256 days before Belize-Guatemala referendum, GOB launches educational campaign
Friday, January 25th, 2013
There are just 256 days to go before Belizean electorates have to choose whether they want to settle the Guatemala-Belize territorial dispute at the International Court of Justice (ICJ). With that deadline in mind, the Government of Belize (GOB) launched an educational campaign on Wednesday January 23rd. The launching of the campaign saw the presence of the Head of State Representative in Belize, Governor General Sir Colville Young, the Prime Minister of Belize Dean Oliver Barrow, Leader of the Opposition Francis Fonseca of the People’s United Party, various parliamentarian, representative of the Belize Council of Churches, local Government Representatives and even students, all showing a united front in what is being referred to as a “bi-partisan and united” referendum campaign.

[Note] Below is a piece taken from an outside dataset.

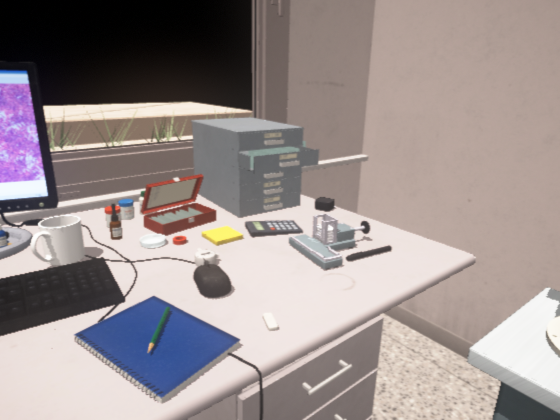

The referendum came about as part of the compromise made between Guatemala and Belize following several rounds of failed negotiations in an effort to peacefully settle Guatemala’s territorial claim over a portion of the country of Belize. The question that will be asked is, “Do you agree that any legal claim of Guatemala against Belize relating to land and insular territories and to any maritime territories pertaining to these territories, should be submitted to the International Court of Justice for final settlement and that it determine finally, the boundaries of the respective territories and areas of the parties?” Registered voters across Belize will have to vote YES or NO. But for Belizeans to make an informative decision that can determine the history (and future) of both nations, both Guatemala and Belize agreed, upon the recommendation of the Organization of American States (OAS) to engage in an internal educational campaign. The educational campaign will include detailed historical evidence that supports each country’s position, the pros and cons for Belize going to the ICJ and all the legal evidence that supports Belize’s case should Belizeans vote in favor of settling the claim via the international court.
“This, ladies and gentlemen is the questions that will undoubtedly dominate our national conversations and consciousness for many months to come,” said Opposition Leader Francis Fonseca. “The People’s United Party is obligated and committed to be a part of that national conversation.” Fonseca further explained that the PUP will also be engaging its party members in an internal campaign as part of the entire process. “At the end, (of the internal campaign) the Party will convene at a Party Council to adopt its official position on this question,” added Fonseca. “The education campaign must be free from bias and must present to the Belizean people a comprehensive, objective analysis, not only of the proposed question but also of the benefit and risk of submitting ourselves to the jurisdiction of the International Court of Justice.” Belizeans, highlighted Fonseca, should be educated fully on what is Guatemala’s legal claim over Belize as well.
For his part PM Barrow said that from 1962 the GOB has participated in every manner of negotiations in an attempt to settle once and for all and put and end to “a claim that we (Belize) have always maintained is completely unfair and unfounded.” All those attempts to settle the claim have been failed efforts pointed Barrow. “Consideration of going to the ICJ for legal resolution in order to vindicate our rejection of the claim was first seriously contemplated by Belize in 2005. That was around the time of the signing by Belize and Guatemala of the so-called framework agreement,” said PM Barrow. That agreement, explained the PM, proved to be yet another fruitless round of negotiations with Guatemala but made provision for the OAS to recommend to both countries that they attempt to refer the case to the ICJ if there was no resolution. “Belize and Guatemala, then confirm their willingness, to accept the recommendation subject to the approval of its citizens, which approval will be sought by a national referendum…The people of Belize will be asked to determine whether they agree that we go to court to seek the legal affirmation of Belize’s rejection of the Guatemalan claim. Government is committed and obliged to accept and embrace whichever decision the people make in way of vote in the referendum,” said Belize’s PM Barrow.
In his statement, Barrow made his position known that he will be voting YES to have the matter taken to the ICJ and also confirmed that his Cabinet has also taken a similar position. The PM, Leader of the United Democratic Party said that he will be making recommendation to his Party to adopt a resolution at its National Convention in February to endorse going to the ICJ. The PM said however that individually, each Belizean will have to determine, on their own and based on informed decision and facts, whether they want to subject the case to the ICJ.
The launching of the campaign received the endorsement of the Council of Churches, The Association of Evangelical Churches in Belize, The Mayor’s Association, The National Association of Village Councils, The National Association of Alcaldes, The Belize Chamber of Commerce, and The University of Belize Student Council, who all had representatives making remarks at the launching. The campaign will include media advertisements, public meetings and presentation, special presentation upon invitation and visits to various parts of the country. A simulation referendum has been scheduled for October 6, 2013.
A small impromptu protest was staged outside of the Radisson Forth George Hotel, where the launching was held. The protest followed the ejection of three individuals from the gathering for displaying banners rejecting going to the ICJ. As part of its commitment to its readers and this community, The San Pedro Sun will be having a series of articles in an attempt to educate the Belizean population about the process, the history of Guatemala claim’s over portion of Belize and the pros and cons of going to the ICJ.